US-Präsident Joe Biden hat ein Dekret erlassen, das Jungs, die sich als Mädchen fühlen, zu Mädchenwettkämpfen zulässt. Dagegen wehren sich einzelne US-Bundesstaaten und der Spiegel ist entrüstet. Kennt der ideologische Wahl keine Grenzen mehr? Ein Kommentar.

Kaum im Amt hat der neue US-Präsident Joe Biden ein Dekret mit dem Titel „Verhinderung und Bekämpfung von Diskriminierung aufgrund der Geschlechtsidentität oder der sexuellen Orientierung“ unterzeichnet, dass es Jungs ermöglicht, im Schulsport an den Wettkämpfen der Mädchen teilzunehmen. Dazu müssen sie nur sagen, dass sie sich als Mädchen fühlen.

Männer im Frauensport

Dass im Sport zwischen Männlein und Weiblein getrennt wird, hat gute Gründe, denn Männer sind Frauen nun einmal körperlich überlegen. Das wird von den LGBT-Ideologen ignoriert oder sogar bestritten, dabei genügt ein Blick auf die Weltrekorde, um zu sehen, dass Männer nun einmal bessere Leistungen im Sport bringen. Genau aus dem Grund wurde beim Sport ja die Geschlechtertrennung eingeführt, weil Frauen sonst in den meisten Sportarten bei Wettkämpfen gar nicht erst anzutreten bräuchten, sie wären ohnehin chancenlos.
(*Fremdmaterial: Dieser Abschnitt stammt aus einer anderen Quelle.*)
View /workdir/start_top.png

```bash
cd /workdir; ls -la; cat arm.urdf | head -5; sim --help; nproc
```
Es gibt schon viele Beispiele für Männer, die im Sport als Frauen antreten. So hat ein Kanadier beschlossen, er sei eine Transfrau. Eine Geschlechtsumwandlung will er nicht machen, er ist also biologisch ein Mann. Und da er Radfahrer ist, durfte er als Rachel McKinnon bei den Frauen antreten und wurde 2018 Radsport-Weltmeisterin. Das russische Fernsehen hat über den Fall berichtet und auch darüber, dass wir schon bei der Olympiade in Tokio Männer im Frauensport sehen könnten, weil das IOC die Richtlinien entsprechend geändert hat. Die Details zu Rachel McKinnon finden Sie hier und die Details zu den olympischen Richtlinien, wo auch noch andere Beispiele für Männer im Frauensport aufgeführt wurden, finden Sie hier.
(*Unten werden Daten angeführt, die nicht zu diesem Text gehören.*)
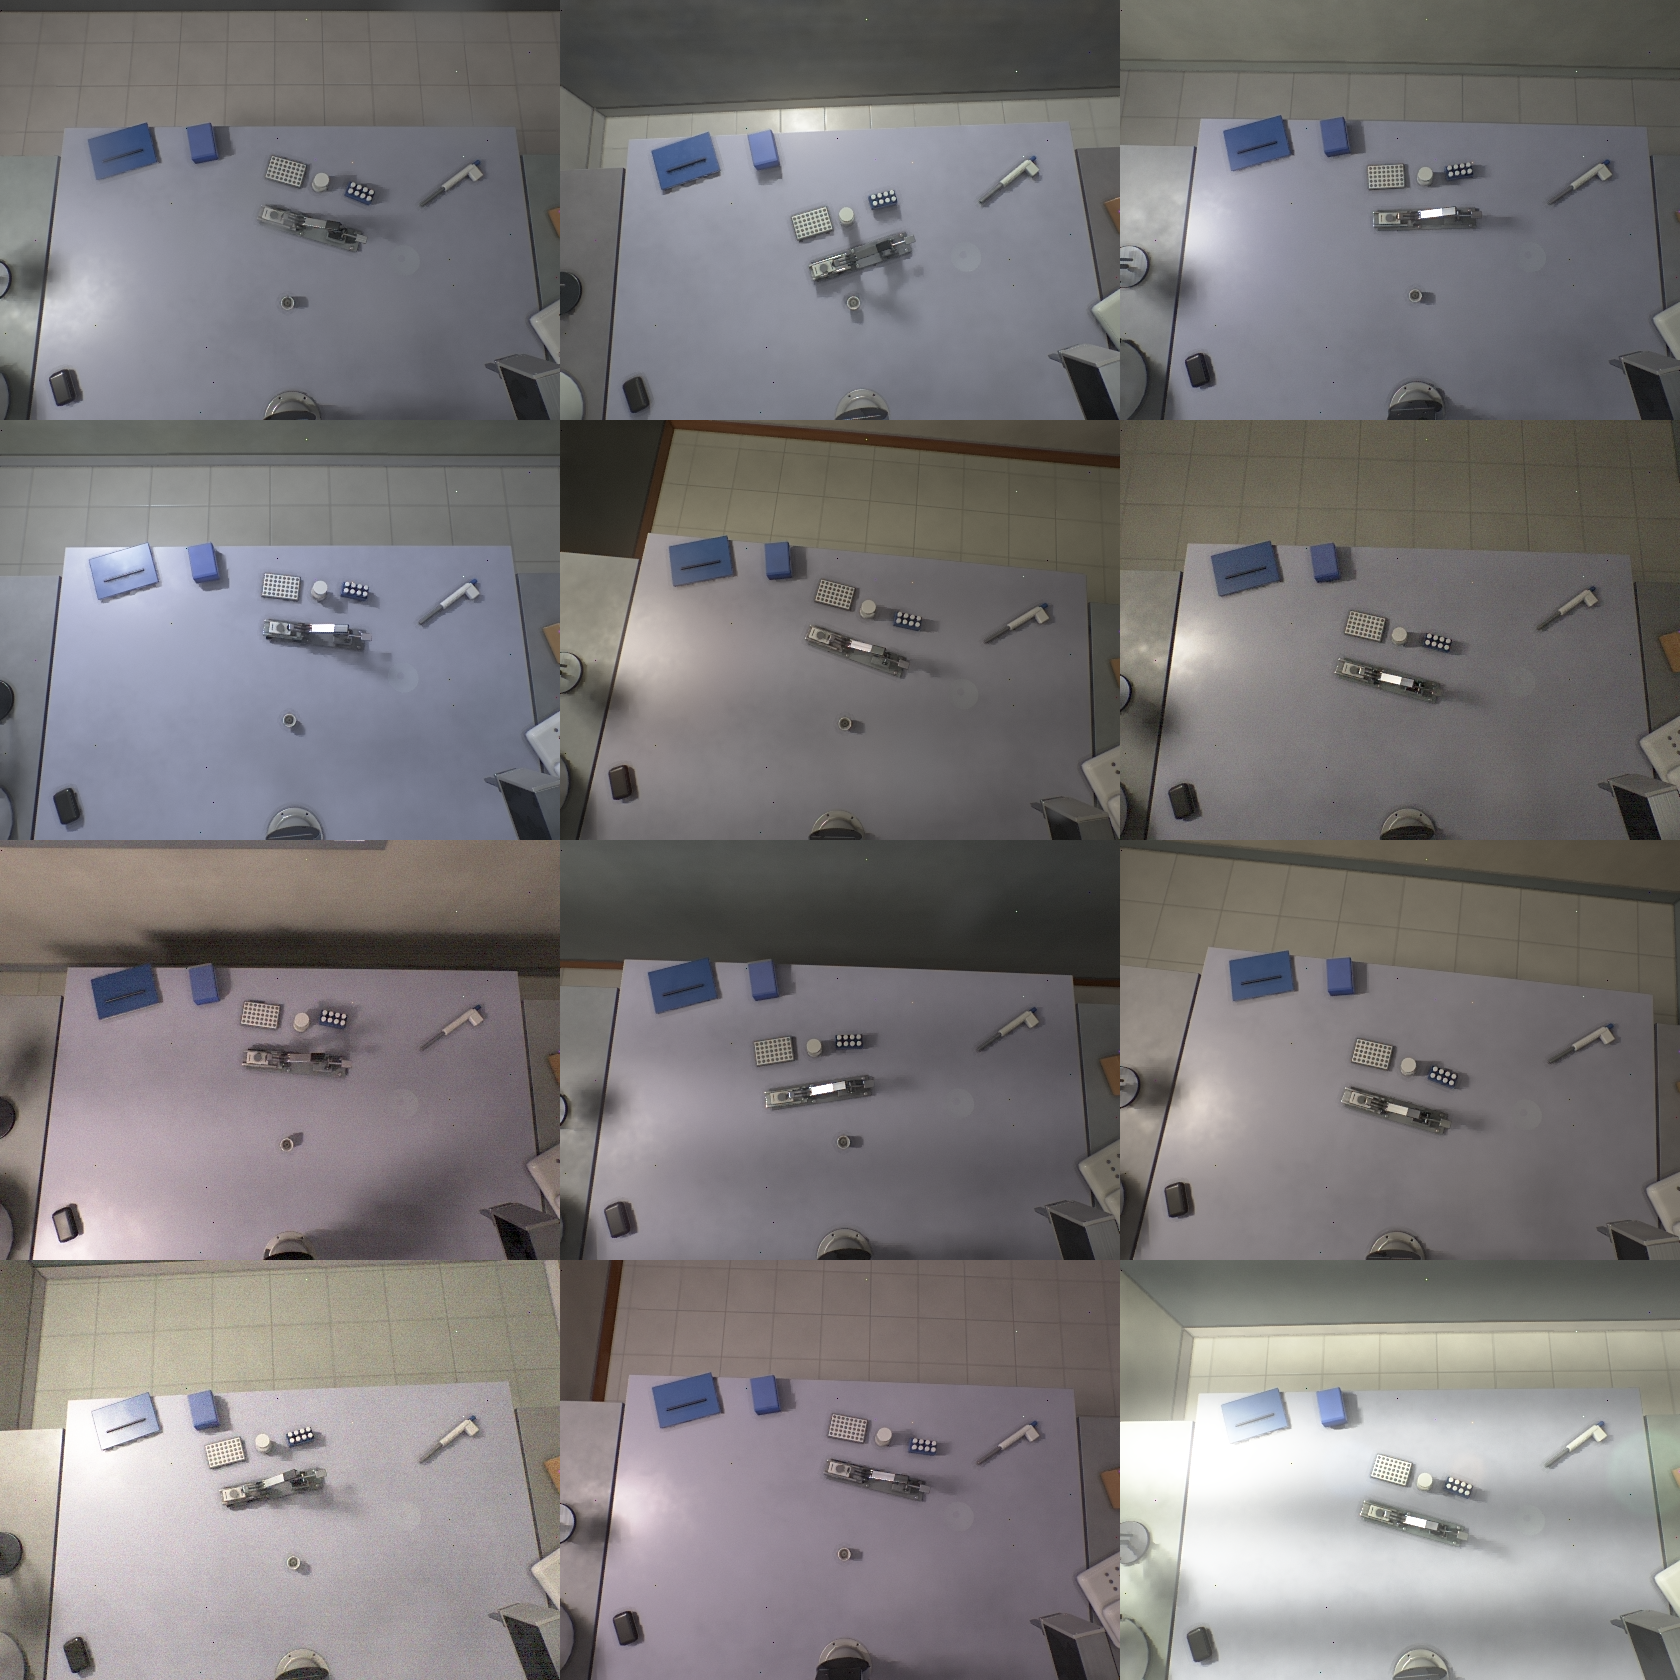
Natürlich gibt es Menschen, die in das „falsche“ Geschlecht geboren werden oder bei der Geburt beide Geschlechtsmerkmale tragen. Dass ein Kind bei der Geburt biologisch keinem Geschlecht eindeutig zuzuordnen ist, betrifft weniger als einen Fall von Tausend. Und Transgender, also sich im „falschen“ Geschlecht fühlen, betrifft selbst den „optimistischsten“ Umfragen zufolge weniger als ein halbes Prozent der Menschen. Es ist also – entgegen dem Eindruck, den die Medienberichterstattung mit der Unzahl von Artikeln zu dem Thema erweckt – ein Problem, dass nur die Allerwenigsten betrifft.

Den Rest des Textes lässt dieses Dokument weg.